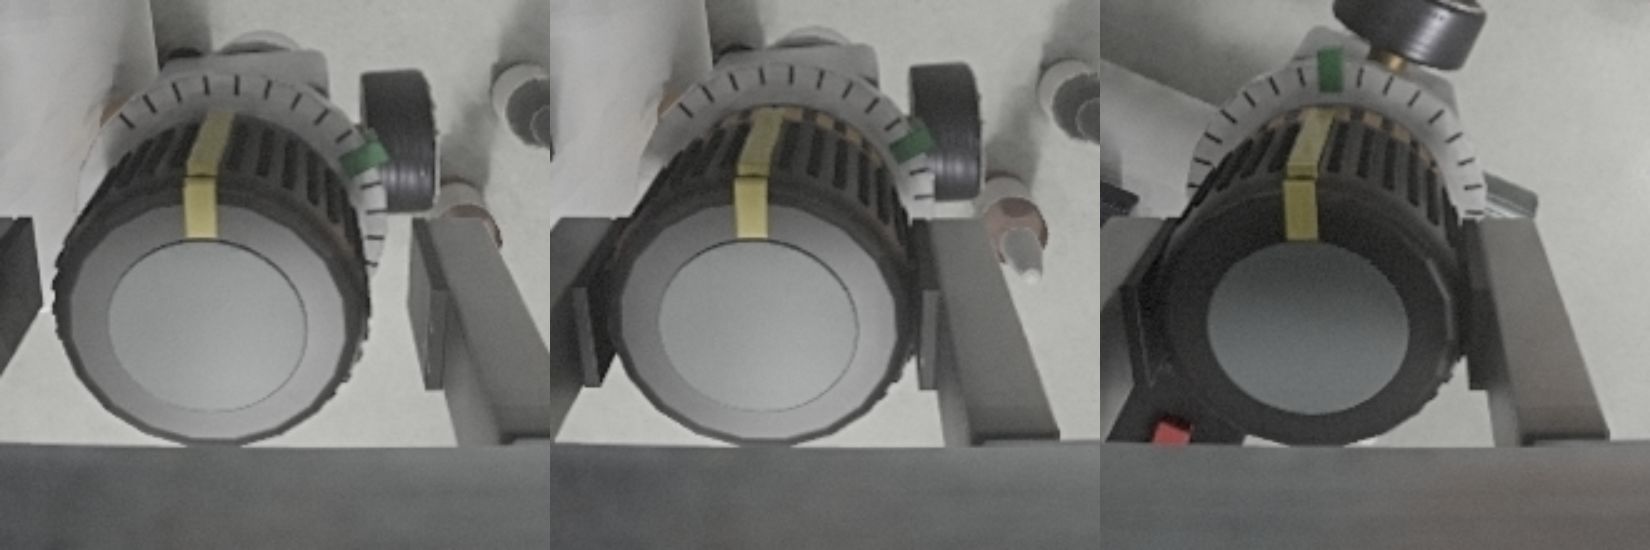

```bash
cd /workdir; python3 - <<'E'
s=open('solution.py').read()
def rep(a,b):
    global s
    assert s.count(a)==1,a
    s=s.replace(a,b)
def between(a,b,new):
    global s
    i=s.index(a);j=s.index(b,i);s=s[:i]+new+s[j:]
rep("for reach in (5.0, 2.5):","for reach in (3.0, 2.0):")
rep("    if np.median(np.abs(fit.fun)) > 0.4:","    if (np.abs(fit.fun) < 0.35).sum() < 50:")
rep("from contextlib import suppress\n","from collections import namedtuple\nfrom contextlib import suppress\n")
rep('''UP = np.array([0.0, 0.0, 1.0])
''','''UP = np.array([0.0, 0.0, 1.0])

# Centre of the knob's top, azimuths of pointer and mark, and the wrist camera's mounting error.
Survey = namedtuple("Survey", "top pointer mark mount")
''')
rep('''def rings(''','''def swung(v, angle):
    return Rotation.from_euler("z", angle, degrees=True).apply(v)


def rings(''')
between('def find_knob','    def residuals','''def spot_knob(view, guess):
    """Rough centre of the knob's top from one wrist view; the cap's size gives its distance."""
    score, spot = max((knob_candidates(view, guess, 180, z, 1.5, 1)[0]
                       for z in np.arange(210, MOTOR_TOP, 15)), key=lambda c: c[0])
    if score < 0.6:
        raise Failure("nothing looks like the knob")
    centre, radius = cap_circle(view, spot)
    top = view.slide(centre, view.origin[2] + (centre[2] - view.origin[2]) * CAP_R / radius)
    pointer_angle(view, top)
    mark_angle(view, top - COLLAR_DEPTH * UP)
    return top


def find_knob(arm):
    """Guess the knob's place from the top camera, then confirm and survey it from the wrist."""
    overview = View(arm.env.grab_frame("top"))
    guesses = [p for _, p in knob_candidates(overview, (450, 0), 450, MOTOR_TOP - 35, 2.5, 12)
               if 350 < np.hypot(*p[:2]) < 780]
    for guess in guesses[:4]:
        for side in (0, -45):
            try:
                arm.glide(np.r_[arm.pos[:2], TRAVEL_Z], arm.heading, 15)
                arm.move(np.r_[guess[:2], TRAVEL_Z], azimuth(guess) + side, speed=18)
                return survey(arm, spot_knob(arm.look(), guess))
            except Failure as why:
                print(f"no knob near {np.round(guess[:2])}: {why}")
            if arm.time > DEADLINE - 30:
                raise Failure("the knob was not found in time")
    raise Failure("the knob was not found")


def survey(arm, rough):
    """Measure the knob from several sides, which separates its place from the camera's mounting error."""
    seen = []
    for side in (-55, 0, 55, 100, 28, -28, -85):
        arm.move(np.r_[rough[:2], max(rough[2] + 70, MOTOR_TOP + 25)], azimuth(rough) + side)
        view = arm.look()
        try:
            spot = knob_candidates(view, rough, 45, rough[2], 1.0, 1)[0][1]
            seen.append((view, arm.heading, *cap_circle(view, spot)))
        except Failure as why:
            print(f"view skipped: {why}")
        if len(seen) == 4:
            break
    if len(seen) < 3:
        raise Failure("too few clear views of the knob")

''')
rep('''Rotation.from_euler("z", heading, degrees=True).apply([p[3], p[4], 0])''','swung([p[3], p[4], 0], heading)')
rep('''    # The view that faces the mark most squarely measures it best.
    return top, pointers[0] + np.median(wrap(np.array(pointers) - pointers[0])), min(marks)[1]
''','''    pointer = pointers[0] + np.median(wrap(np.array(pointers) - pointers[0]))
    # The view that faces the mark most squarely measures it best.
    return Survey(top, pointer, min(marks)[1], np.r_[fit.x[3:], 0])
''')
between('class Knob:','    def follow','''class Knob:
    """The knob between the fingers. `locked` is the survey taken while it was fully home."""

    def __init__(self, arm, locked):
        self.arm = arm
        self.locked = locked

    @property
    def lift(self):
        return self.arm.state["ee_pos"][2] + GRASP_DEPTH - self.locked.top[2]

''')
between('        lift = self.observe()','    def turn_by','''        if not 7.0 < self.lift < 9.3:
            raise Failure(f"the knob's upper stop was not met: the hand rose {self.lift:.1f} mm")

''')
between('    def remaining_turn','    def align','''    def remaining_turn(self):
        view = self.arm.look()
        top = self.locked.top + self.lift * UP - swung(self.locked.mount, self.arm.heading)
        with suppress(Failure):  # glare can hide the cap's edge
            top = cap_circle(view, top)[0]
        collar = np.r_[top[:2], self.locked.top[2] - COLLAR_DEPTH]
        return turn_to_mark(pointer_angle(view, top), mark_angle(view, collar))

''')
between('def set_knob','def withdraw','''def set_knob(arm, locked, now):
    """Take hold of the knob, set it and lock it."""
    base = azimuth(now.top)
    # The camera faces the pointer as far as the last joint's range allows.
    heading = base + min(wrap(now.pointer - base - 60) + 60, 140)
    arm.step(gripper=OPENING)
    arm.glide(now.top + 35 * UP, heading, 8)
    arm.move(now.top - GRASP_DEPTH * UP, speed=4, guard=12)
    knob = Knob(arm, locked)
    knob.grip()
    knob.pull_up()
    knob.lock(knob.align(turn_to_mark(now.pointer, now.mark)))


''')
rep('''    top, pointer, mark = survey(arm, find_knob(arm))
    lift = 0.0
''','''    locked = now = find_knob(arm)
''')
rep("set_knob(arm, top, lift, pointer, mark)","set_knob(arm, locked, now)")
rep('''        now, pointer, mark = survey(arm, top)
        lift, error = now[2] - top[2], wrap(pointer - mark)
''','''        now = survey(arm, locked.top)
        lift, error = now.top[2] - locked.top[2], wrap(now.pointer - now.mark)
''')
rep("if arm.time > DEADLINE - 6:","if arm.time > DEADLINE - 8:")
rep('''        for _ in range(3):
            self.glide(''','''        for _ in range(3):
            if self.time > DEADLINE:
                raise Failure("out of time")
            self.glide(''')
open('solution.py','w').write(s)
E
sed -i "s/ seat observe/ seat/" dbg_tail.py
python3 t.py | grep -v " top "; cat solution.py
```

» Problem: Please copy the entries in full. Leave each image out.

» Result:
```bash
cd /workdir; python3 - <<'E'
s=open('solution.py').read()
def rep(a,b):
    global s
    assert s.count(a)==1,a
    s=s.replace(a,b)
def between(a,b,new):
    global s
    i=s.index(a);j=s.index(b,i);s=s[:i]+new+s[j:]
rep("for reach in (5.0, 2.5):","for reach in (3.0, 2.0):")
rep("    if np.median(np.abs(fit.fun)) > 0.4:","    if (np.abs(fit.fun) < 0.35).sum() < 50:")
rep("from contextlib import suppress\n","from collections import namedtuple\nfrom contextlib import suppress\n")
rep('''UP = np.array([0.0, 0.0, 1.0])
''','''UP = np.array([0.0, 0.0, 1.0])

# Centre of the knob's top, azimuths of pointer and mark, and the wrist camera's mounting error.
Survey = namedtuple("Survey", "top pointer mark mount")
''')
rep('''def rings(''','''def swung(v, angle):
    return Rotation.from_euler("z", angle, degrees=True).apply(v)


def rings(''')
between('def find_knob','    def residuals','''def spot_knob(view, guess):
    """Rough centre of the knob's top from one wrist view; the cap's size gives its distance."""
    score, spot = max((knob_candidates(view, guess, 180, z, 1.5, 1)[0]
                       for z in np.arange(210, MOTOR_TOP, 15)), key=lambda c: c[0])
    if score < 0.6:
        raise Failure("nothing looks like the knob")
    centre, radius = cap_circle(view, spot)
    top = view.slide(centre, view.origin[2] + (centre[2] - view.origin[2]) * CAP_R / radius)
    pointer_angle(view, top)
    mark_angle(view, top - COLLAR_DEPTH * UP)
    return top


def find_knob(arm):
    """Guess the knob's place from the top camera, then confirm and survey it from the wrist."""
    overview = View(arm.env.grab_frame("top"))
    guesses = [p for _, p in knob_candidates(overview, (450, 0), 450, MOTOR_TOP - 35, 2.5, 12)
               if 350 < np.hypot(*p[:2]) < 780]
    for guess in guesses[:4]:
        for side in (0, -45):
            try:
                arm.glide(np.r_[arm.pos[:2], TRAVEL_Z], arm.heading, 15)
                arm.move(np.r_[guess[:2], TRAVEL_Z], azimuth(guess) + side, speed=18)
                return survey(arm, spot_knob(arm.look(), guess))
            except Failure as why:
                print(f"no knob near {np.round(guess[:2])}: {why}")
            if arm.time > DEADLINE - 30:
                raise Failure("the knob was not found in time")
    raise Failure("the knob was not found")


def survey(arm, rough):
    """Measure the knob from several sides, which separates its place from the camera's mounting error."""
    seen = []
    for side in (-55, 0, 55, 100, 28, -28, -85):
        arm.move(np.r_[rough[:2], max(rough[2] + 70, MOTOR_TOP + 25)], azimuth(rough) + side)
        view = arm.look()
        try:
            spot = knob_candidates(view, rough, 45, rough[2], 1.0, 1)[0][1]
            seen.append((view, arm.heading, *cap_circle(view, spot)))
        except Failure as why:
            print(f"view skipped: {why}")
        if len(seen) == 4:
            break
    if len(seen) < 3:
        raise Failure("too few clear views of the knob")

''')
rep('''Rotation.from_euler("z", heading, degrees=True).apply([p[3], p[4], 0])''','swung([p[3], p[4], 0], heading)')
rep('''    # The view that faces the mark most squarely measures it best.
    return top, pointers[0] + np.median(wrap(np.array(pointers) - pointers[0])), min(marks)[1]
''','''    pointer = pointers[0] + np.median(wrap(np.array(pointers) - pointers[0]))
    # The view that faces the mark most squarely measures it best.
    return Survey(top, pointer, min(marks)[1], np.r_[fit.x[3:], 0])
''')
between('class Knob:','    def follow','''class Knob:
    """The knob between the fingers. `locked` is the survey taken while it was fully home."""

    def __init__(self, arm, locked):
        self.arm = arm
        self.locked = locked

    @property
    def lift(self):
        return self.arm.state["ee_pos"][2] + GRASP_DEPTH - self.locked.top[2]

''')
between('        lift = self.observe()','    def turn_by','''        if not 7.0 < self.lift < 9.3:
            raise Failure(f"the knob's upper stop was not met: the hand rose {self.lift:.1f} mm")

''')
between('    def remaining_turn','    def align','''    def remaining_turn(self):
        view = self.arm.look()
        top = self.locked.top + self.lift * UP - swung(self.locked.mount, self.arm.heading)
        with suppress(Failure):  # glare can hide the cap's edge
            top = cap_circle(view, top)[0]
        collar = np.r_[top[:2], self.locked.top[2] - COLLAR_DEPTH]
        return turn_to_mark(pointer_angle(view, top), mark_angle(view, collar))

''')
between('def set_knob','def withdraw','''def set_knob(arm, locked, now):
    """Take hold of the knob, set it and lock it."""
    base = azimuth(now.top)
    # The camera faces the pointer as far as the last joint's range allows.
    heading = base + min(wrap(now.pointer - base - 60) + 60, 140)
    arm.step(gripper=OPENING)
    arm.glide(now.top + 35 * UP, heading, 8)
    arm.move(now.top - GRASP_DEPTH * UP, speed=4, guard=12)
    knob = Knob(arm, locked)
    knob.grip()
    knob.pull_up()
    knob.lock(knob.align(turn_to_mark(now.pointer, now.mark)))


''')
rep('''    top, pointer, mark = survey(arm, find_knob(arm))
    lift = 0.0
''','''    locked = now = find_knob(arm)
''')
rep("set_knob(arm, top, lift, pointer, mark)","set_knob(arm, locked, now)")
rep('''        now, pointer, mark = survey(arm, top)
        lift, error = now[2] - top[2], wrap(pointer - mark)
''','''        now = survey(arm, locked.top)
        lift, error = now.top[2] - locked.top[2], wrap(now.pointer - now.mark)
''')
rep("if arm.time > DEADLINE - 6:","if arm.time > DEADLINE - 8:")
rep('''        for _ in range(3):
            self.glide(''','''        for _ in range(3):
            if self.time > DEADLINE:
                raise Failure("out of time")
            self.glide(''')
open('solution.py','w').write(s)
E
sed -i "s/ seat observe/ seat/" dbg_tail.py
python3 t.py | grep -v " top "; cat solution.py
```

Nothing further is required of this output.